= Rafael Machado =

Cuban violinist

Rafael Machado is a Cuban violinist.

==Academic background==

Rafael Machado began to study violin and musical theory in Havana, Cuba, in 1972; and received his Masters in Music from the Instituto Superior de Arte of Havana, in 1987. During this period of time he participated in important national violin competitions and obtained the first prize in the “José White” competition at the Instituto Superior de Arte (Havana, 1986). Machado was a member of the first Youth Latin-American Symphony Orchestra (Uruguay, 1985), and participated in the Festival of Young Performers organized by Juventudes Musicales de Perú, in 1986.

==Violinist==

Rafael Machado has performed as a soloist, a member of symphony orchestras and chamber ensembles in Cuba, Spain, Italy, France, Austria, Perú, Uruguay, the US, Canada and México. He was a member of the Camerata “Brindis de Salas” in Havana, Cuba from 1987 to 1992, and of the Conjunto de Cámara de La Habana, from 1988 to 1992, and obtained a great national and international promotion for his participation in those ensembles.

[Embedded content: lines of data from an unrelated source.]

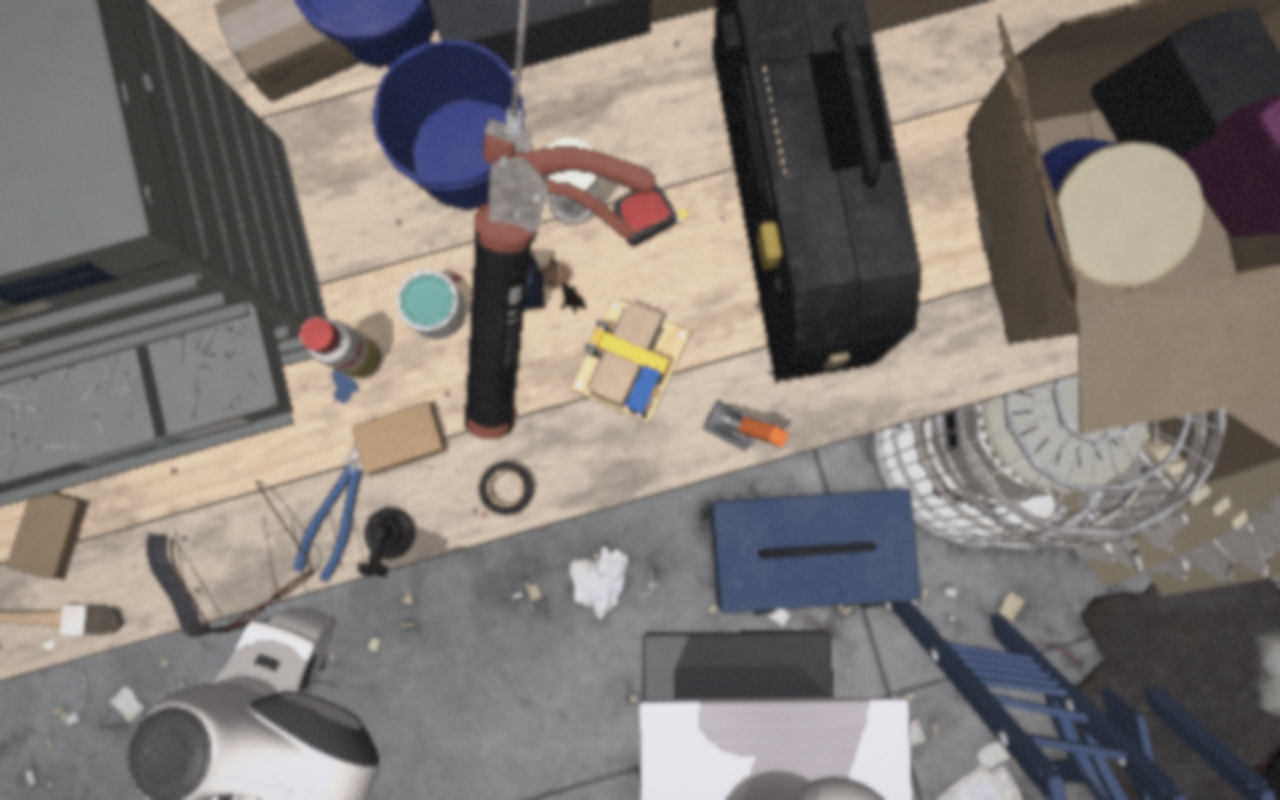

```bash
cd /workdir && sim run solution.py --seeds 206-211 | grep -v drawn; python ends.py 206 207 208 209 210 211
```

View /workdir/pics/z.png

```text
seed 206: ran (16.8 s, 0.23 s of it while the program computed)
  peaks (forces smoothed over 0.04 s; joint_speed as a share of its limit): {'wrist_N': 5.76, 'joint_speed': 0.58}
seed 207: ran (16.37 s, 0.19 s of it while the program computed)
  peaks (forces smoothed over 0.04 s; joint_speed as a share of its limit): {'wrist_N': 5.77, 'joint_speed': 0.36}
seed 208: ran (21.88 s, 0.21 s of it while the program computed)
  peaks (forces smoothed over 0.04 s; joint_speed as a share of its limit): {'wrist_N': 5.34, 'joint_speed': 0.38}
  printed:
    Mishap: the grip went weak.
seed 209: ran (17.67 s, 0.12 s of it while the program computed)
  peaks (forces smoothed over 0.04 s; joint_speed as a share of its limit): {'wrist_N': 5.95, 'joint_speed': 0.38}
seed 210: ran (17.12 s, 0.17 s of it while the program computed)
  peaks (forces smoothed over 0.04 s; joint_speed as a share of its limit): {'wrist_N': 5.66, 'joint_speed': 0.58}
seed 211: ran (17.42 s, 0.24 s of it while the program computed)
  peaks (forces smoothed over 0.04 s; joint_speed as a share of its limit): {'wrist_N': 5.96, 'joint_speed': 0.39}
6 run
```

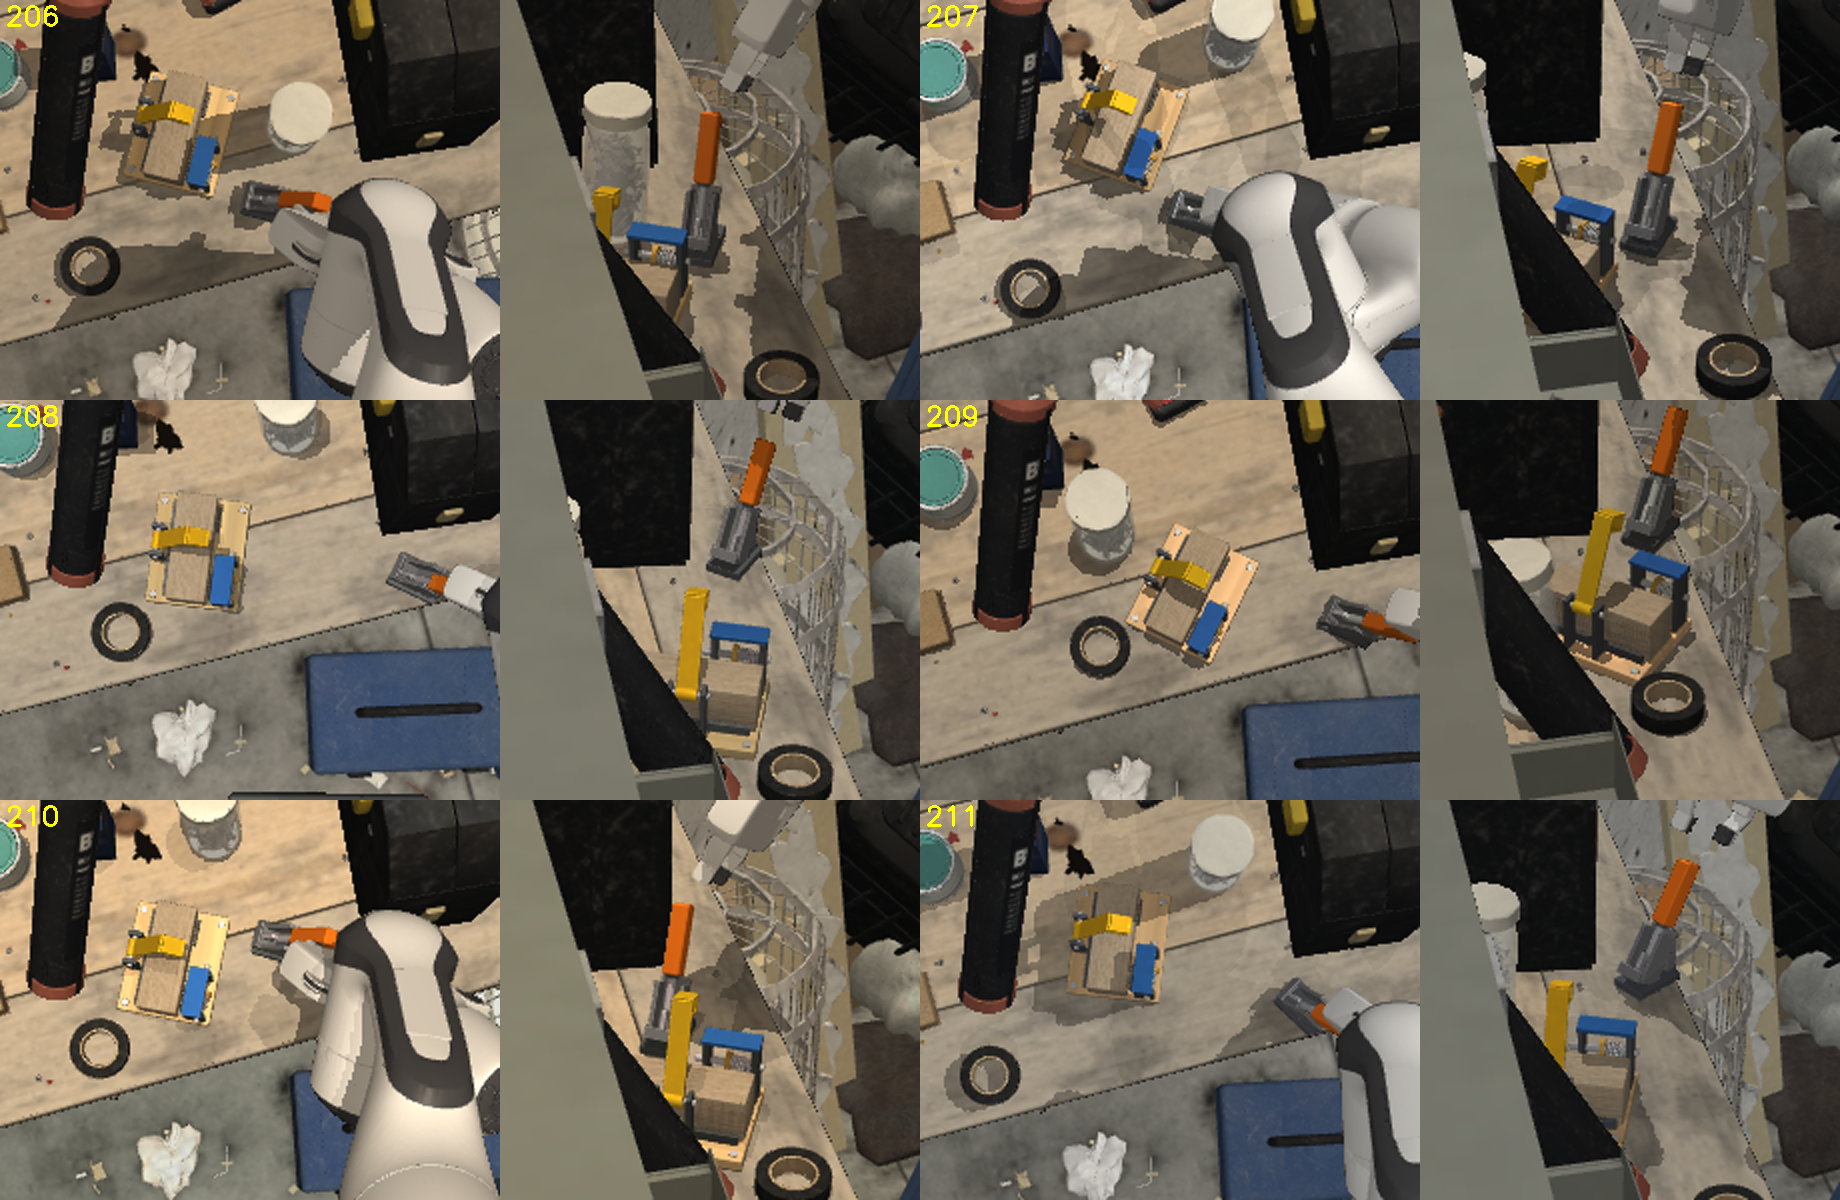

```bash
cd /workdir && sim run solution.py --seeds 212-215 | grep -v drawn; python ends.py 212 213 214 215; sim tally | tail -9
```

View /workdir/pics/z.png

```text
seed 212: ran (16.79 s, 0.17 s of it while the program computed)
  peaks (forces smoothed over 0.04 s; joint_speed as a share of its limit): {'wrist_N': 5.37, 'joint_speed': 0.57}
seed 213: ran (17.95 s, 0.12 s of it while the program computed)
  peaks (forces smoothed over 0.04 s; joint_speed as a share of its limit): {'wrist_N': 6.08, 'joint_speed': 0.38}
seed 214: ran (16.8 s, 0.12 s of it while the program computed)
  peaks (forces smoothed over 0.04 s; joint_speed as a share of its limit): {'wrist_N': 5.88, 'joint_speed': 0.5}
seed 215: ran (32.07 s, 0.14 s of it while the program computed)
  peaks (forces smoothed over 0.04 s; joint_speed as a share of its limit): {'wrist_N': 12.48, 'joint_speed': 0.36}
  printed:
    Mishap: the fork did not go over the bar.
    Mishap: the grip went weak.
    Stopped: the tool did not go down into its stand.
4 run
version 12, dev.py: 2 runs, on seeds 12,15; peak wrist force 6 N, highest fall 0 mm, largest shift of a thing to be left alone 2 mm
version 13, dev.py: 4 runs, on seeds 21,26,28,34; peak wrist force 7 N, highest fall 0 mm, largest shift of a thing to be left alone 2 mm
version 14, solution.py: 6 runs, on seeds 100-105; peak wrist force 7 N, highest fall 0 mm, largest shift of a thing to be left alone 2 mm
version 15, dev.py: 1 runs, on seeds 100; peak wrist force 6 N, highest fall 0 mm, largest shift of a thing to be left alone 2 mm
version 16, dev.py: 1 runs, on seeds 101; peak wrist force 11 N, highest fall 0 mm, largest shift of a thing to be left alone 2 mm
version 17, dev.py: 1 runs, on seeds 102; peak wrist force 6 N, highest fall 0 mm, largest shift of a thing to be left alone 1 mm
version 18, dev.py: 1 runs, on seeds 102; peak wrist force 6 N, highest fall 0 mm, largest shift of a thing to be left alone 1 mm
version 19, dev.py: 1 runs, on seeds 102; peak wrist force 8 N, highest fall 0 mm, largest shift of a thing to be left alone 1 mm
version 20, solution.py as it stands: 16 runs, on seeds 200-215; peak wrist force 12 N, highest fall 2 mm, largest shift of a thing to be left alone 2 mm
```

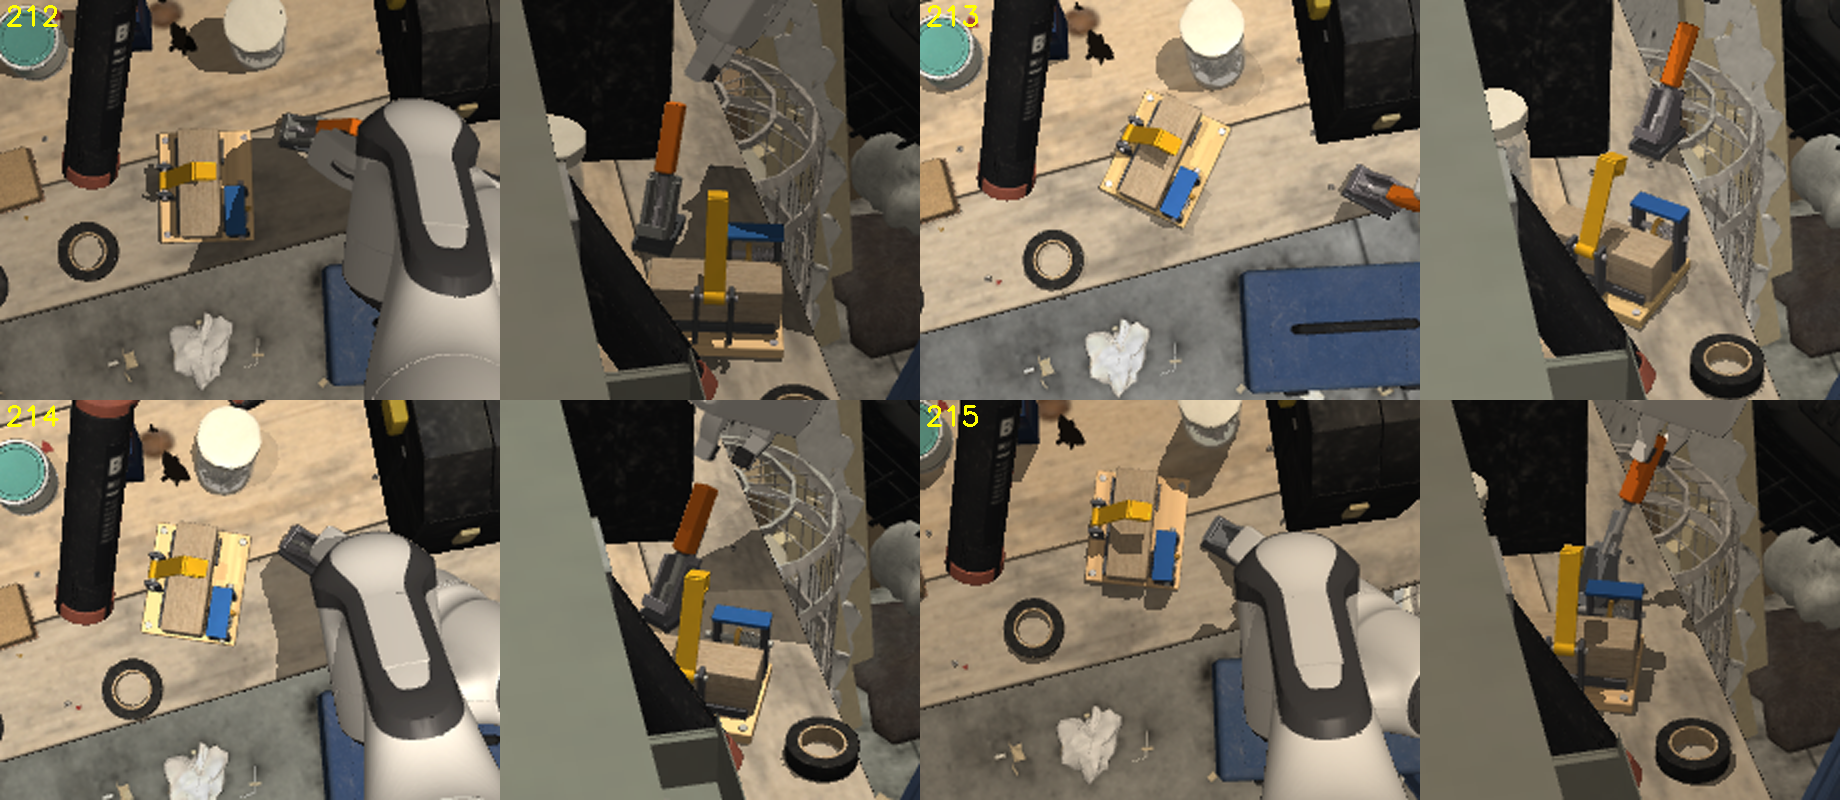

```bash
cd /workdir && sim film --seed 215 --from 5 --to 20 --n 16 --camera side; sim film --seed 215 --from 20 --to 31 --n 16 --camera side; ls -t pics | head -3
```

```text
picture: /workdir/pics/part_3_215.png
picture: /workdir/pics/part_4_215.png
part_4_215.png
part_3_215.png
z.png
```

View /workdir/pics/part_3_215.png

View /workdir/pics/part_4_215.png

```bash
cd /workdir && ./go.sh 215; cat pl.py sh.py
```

In 1992 he arrived in México to participate in the Orquesta Sinfónica de Aguascalientes, serving as concertino in this ensemble for 18 years. He participated regularly as guest concertino in the Orquesta Filarmónica de Zacatecas. Machado was a member of “Solistas de México”, from 1994 to 1995, a group created by Maestro Eduardo Mata, and also collaborated with the Camerata de las Américas from 1995 to 1999. Along with these ensembles, Machado participated in concerts and festivals in Mexico City, as well as in the Festival Internacional Cervantino from Guanajuato, Mexico, from 1994 to 1999.

He recorded with the Quindecim label, along with Horacio Franco and the Camerata Aguascalientes in 1998, and was invited to the “Puebla Instrumenta Verano 2004” as a coordinator of the Festival Symphony Orchestra. Machado was selected in 2004, as an artist in residence at the Banff Centre in Alberta, Canada.

Since 2005, Machado was Artistic Director of the Festival de Música de Cámara de Aguascalientes, a Project that he promoted at a national as well as an international level; and he served also as a concertino of the Orquesta Filarmónica del Estado de Querétaro. He is currently working in the Ensemble of CEPROMUSIC, Centro de Experimentación y Promoción de la Música Contemporánea (Center for Musical Experimentation and Promotion Ensemble) in Mexico City.

==Professor==

Rafael Machado has served as violin professor at the Music Faculty of the Universidad Autónoma de Zacatecas, at Conservatorio de Música “José Guadalupe Velázquez” in Querétaro, and currently he is a Violin professor of the Universidad de las Artes. Also, he has his own violin academy called "Machado Violin Academy," in Merida,Yucatan.